Saturday, January 6th, 2007

Things are coming right along here on the farm. Now we have a roof over where our new room will be and our deck. Rain will hamper us this week though, I am sure. It seems the children had a pretty good Christmas. Now there is tons of littlest pet shop stuff laying around everywhere. The Vermeer stuff I ordered way before Christmas still has not arrived. I hope they do a better job with parts than they do apparel.

We’re coming along on getting everything ready and turned on at the new doublewide too. I used the 6000 to cut a drive into the field where we set it up. I just set the dirt aside for now, but I will have to move the pile across the road into the basement of the house that burned. Now it’s time for gravel. I have a load of #2′s coming next week. It’s way too soft for a truck to get in there so I’ll need to have it dumped and spread it with the Mahindra. South Kentucky Rural Electric Cooperative finally came and set our new pole so we should have electricity soon. I already hooked up the water and covered it most of the way. Really all we need is the electricity inspected and turned on and to run our septic to the tank. Then we can start spending some time there.

I spent a couple hours Friday moving hay for our neighbor, Mr. Wisham. His longhorns had really made a mess out of his hay stack. Seems they really use those horns. I set hay in to some he had in a seperate pasture and the first thing they did was move it around the field with their horns. I think next time I will take my camera and get a shot of them working a roll over.

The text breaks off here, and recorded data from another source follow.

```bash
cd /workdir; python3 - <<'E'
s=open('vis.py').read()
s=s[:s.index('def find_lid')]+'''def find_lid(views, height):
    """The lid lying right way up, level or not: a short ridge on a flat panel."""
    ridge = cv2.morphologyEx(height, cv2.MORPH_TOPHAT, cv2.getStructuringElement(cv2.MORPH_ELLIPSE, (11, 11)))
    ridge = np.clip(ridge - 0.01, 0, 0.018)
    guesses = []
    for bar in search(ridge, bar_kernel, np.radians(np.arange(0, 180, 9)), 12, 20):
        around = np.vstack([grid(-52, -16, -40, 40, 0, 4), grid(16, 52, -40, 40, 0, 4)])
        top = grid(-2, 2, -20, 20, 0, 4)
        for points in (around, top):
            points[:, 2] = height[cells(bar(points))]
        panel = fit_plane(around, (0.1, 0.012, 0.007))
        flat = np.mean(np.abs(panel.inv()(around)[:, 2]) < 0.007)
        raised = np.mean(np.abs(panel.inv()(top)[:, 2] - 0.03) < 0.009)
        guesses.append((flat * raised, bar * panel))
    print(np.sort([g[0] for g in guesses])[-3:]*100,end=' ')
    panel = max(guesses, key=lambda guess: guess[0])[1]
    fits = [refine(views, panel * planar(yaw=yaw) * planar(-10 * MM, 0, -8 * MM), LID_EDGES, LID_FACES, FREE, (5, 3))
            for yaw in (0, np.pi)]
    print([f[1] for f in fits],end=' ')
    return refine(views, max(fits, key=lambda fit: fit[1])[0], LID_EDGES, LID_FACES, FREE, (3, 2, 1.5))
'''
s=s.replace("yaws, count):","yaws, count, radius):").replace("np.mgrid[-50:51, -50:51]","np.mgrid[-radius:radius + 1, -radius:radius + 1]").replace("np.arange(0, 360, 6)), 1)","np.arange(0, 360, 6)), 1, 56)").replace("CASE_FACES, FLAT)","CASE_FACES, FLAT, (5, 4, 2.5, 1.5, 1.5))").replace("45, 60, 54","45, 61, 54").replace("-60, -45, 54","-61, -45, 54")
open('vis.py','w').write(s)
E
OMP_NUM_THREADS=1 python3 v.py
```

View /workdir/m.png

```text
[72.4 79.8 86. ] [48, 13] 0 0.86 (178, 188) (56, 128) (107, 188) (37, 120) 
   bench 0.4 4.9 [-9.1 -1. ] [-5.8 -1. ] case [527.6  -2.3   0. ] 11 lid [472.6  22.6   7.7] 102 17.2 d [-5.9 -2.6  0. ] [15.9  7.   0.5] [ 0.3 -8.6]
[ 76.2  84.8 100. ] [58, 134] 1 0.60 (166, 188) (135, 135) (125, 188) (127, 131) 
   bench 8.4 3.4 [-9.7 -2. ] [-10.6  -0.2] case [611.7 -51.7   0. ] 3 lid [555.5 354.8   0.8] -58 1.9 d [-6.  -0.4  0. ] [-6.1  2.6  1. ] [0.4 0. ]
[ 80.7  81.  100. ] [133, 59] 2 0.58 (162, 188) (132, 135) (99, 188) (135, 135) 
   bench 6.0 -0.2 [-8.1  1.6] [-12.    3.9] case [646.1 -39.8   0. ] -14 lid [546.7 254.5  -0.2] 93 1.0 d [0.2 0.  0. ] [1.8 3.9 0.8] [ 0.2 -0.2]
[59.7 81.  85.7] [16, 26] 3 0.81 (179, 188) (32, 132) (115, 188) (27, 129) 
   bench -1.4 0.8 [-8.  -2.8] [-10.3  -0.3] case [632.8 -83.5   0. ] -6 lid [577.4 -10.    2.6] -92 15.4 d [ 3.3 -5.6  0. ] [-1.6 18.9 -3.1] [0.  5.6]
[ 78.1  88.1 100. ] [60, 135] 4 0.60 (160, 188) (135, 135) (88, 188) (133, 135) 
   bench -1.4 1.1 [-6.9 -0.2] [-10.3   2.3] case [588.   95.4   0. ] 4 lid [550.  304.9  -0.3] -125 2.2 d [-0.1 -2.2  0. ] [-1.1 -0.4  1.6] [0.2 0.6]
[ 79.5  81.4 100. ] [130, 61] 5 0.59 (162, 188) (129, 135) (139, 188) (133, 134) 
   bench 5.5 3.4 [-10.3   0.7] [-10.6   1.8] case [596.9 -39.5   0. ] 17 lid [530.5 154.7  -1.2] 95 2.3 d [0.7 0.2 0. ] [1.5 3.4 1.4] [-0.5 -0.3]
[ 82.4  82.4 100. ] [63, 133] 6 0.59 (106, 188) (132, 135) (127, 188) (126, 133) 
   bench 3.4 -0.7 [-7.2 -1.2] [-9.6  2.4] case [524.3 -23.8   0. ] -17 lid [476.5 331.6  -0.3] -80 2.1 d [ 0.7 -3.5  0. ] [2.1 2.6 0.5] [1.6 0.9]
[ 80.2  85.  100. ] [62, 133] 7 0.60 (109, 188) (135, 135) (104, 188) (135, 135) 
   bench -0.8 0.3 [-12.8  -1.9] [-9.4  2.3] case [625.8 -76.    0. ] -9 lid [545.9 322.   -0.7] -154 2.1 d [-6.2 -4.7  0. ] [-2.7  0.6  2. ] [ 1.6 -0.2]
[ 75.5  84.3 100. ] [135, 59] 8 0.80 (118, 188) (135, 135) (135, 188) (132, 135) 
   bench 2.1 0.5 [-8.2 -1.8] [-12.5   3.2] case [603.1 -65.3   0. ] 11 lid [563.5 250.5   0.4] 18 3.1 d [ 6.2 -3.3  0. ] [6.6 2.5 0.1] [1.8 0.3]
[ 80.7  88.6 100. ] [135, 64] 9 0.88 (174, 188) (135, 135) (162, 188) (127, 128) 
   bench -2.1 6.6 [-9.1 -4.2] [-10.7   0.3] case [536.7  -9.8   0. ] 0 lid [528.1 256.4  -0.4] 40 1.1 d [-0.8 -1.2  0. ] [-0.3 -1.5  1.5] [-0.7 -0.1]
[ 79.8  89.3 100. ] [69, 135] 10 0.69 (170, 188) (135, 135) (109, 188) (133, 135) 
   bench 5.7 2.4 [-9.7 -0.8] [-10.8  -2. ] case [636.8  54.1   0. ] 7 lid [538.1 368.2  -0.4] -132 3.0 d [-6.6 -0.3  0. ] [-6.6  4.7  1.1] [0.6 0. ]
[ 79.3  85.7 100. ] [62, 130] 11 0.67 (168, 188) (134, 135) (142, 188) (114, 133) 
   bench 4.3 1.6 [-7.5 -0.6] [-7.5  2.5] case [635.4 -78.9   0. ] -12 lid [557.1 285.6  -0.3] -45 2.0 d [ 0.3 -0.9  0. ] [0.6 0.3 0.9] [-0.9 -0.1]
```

I’ve turned the cows I bought out into the pasture and the horses don’t like it. I’m gonna have to figure something out to do with the horses. They will run the cows causing them to get hot which is not good in cold weather. It’s not a great concern while temps are what they are now, but if we get a cold snap it could cause problems. The pigs are eating like pigs. I guess that’s to be expected. I’ve got to check the signs and get them castrated before they get so big we can’t handle them.

We’ve almost got the electricity at the barn ready for the inspector. As soon as we get electricity there, the kids have made me promise we would get more baby chicks, ducks, guineas, and maybe some pheasants and geese.

Garett has been wanting some rabbits for a while now. Actually I promised him I’d get him some the last time I went to the stock sale. Our neighbor down the road had 5 he wanted to sell for $25 and when my friend John Bryant told me about them, Garett was close enough to hear him. Needless to say we have 5 new rabbits. By May we’ll have 55 if I don’t watch it.

One day this week I took a long walk and reflected back on all the memories I have of this farm as well as others in the neighborhood. I stopped and looked at my old IH 46 baler and remembered when the neighbors all used Massey Ferguson 35′s and 135′s, Ford Jubilees and 8N’s, International Harvester Farmalls, and the like to farm around here. I will never forget all the neighborhood kids getting together to pick up the countless square bales and stack them in the barn. The times were certainly simpler. The biggest farm I remember – now has a Federal Prison on it. The kids and I discussed the possibilty of fixing up an old tractor as well as refurbishing the 46 baler in the interest of preserving history. We will have to replace the 46 soon if we are going to do many more square bales. It certainly has earned its keep. I can only imagine how many bales that baler has tied and how many young men picked them up for extra money for school clothes or shotgun shells. I guess as a token of appreciation to the old baler, my new one should also be clad in IH red. It’s a shame what’s happened to the small family farm. I’m sure many people have been faced with the fact that they just aren’t making it on the farm anymore and sold out or quit. I don’t know that I would not have given up by now if it weren’t for the children.

The new shift at work isn’t as bad as I expected. I have a lot more time to work on the farm and it seems like almost as much time with the kids. I feel rough on Saturday and Sunday, but the boss said he plans to staff the shift a little different soon and give everyone the option of taking a day a week off. Since I have the most seniority I would get to choose my day first.

Well I’m sure there is something I should be doing…………..Hope everyone has a safe and happy new year!